IN France, religious wars had broken out. Admiral Coligny, leader of the Protestant or Huguenot faction, planned an expedition which would have a dual purpose. At one stroke the French expected to provide a refuge for the persecuted Huguenots and at the same time to establish a base in the New World for operations against the Spanish. In 1564 the Huguenots built Fort Caroline, near the mouth of the St. Johns River. The news of the French outpost disturbed the Spanish court, and the King of Spain commissioned Don Pedro Menendez de Avilés to deal with the French intruders.


ON St. Augustine's Day, August 28, 1565, Menendez sighted Florida. Coasting northward to the St. Johns River, he boldly ordered the French out of Florida. In the meantime Jean Ribaut had brought reinforcements to the little Fort Caroline, so the Spaniards found themselves outnumbered. Thereupon Menendez sailed about 38 miles south to the Timucua Indian village of Seloy and there disembarked. At once the Spaniards set about fortifying the large barnlike communal house which the Indians had given them. With their bare hands and whatever implements they could fashion, the Spanish dug ditches and threw up ramparts of earth. The resulting structure was the forerunner of the great stone Castillo de San Marcos, which marks the height of Spanish power in Florida. The colony of San Agustín (St. Augustine) was established in a formal ceremony on September 8, 1565.

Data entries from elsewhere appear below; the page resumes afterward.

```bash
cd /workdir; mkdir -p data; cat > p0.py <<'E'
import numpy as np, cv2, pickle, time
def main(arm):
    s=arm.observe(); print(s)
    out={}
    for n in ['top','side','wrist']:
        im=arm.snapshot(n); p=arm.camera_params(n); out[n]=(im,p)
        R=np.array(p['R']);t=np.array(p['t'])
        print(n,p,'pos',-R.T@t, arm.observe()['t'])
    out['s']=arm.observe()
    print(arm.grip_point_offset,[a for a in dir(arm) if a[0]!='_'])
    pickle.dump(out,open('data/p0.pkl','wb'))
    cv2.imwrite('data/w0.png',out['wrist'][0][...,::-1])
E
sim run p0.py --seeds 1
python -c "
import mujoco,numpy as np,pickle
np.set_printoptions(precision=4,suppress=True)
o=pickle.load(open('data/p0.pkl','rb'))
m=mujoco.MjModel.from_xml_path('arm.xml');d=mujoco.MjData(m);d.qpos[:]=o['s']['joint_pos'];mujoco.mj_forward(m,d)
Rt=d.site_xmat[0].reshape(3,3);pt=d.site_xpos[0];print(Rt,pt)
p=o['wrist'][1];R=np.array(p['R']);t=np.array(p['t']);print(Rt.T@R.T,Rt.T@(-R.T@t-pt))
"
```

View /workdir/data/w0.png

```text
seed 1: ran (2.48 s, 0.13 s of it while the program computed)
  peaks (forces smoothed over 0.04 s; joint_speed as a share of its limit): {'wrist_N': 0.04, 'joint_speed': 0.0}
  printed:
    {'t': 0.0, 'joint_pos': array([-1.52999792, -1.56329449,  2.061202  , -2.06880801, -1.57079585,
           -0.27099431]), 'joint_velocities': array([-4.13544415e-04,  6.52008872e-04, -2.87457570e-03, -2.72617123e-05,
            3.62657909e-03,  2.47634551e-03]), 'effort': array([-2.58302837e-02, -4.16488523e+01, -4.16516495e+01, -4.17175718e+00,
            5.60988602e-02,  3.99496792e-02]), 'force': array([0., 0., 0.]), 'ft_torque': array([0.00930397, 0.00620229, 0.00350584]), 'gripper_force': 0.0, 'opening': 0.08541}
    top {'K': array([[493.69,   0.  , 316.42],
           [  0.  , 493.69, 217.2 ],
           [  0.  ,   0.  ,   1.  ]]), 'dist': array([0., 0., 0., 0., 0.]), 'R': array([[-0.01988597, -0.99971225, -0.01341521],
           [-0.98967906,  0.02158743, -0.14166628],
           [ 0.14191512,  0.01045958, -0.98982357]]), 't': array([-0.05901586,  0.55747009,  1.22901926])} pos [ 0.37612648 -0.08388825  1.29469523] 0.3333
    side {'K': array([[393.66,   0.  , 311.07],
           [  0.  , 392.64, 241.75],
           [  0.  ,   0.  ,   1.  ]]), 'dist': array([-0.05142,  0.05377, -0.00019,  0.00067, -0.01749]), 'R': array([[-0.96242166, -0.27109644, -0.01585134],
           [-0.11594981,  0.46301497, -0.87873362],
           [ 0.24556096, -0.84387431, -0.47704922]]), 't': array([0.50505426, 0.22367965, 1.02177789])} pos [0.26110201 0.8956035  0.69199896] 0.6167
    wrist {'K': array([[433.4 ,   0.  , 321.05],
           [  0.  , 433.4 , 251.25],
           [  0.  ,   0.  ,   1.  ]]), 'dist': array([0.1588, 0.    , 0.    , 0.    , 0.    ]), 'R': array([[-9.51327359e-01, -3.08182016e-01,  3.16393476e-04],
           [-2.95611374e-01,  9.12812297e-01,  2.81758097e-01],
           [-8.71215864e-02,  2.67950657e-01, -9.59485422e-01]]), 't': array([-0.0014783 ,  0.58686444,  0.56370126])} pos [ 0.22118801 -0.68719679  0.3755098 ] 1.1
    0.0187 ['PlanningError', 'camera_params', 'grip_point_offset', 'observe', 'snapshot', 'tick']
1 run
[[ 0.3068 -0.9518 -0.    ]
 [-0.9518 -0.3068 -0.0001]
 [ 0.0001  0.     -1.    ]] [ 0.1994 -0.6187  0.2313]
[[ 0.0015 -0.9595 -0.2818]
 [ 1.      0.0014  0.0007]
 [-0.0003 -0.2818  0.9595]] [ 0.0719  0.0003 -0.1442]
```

RIBAUT took the offensive from Fort Caroline and sailed to attack the new settlement, but as his ships rode off the bar of San Agustín a storm arose and the French flotilla was blown southward and wrecked. Taking advantage of reduced garrison at Fort Caroline, Menendez made a forced march in the pelting rain and seized the French stronghold. Meanwhile the shipwrecked Frenchmen were marching up the coast from the south. On September 29 Menendez mustered his small force and hastened to the south end of Anastasia Island to meet them. About 200 Frenchmen were gathered on the opposite shore, and after some parley with the Spanish they surrendered. The Frenchmen were divided into groups of ten, their hands bound, and each little band was ferried across the channel, led behind the sand dunes out of sight of their comrades, and then slain.

On October 12 the same tactics disposed of 150 more Frenchmen, among them the unlucky Ribaut, and thence forward the river was called Matanzas, Spanish for "slaughters." Thus, through Menendez' steel-tempered strategy, the power of the French in Florida was broken.

Built by the Spaniards in 1737, Fort Matanzas guards the south inlet of the Matanzas River—the back door to St. Augustine. The fort is located on Rattlesnake Island, across the river from Anastasia Island.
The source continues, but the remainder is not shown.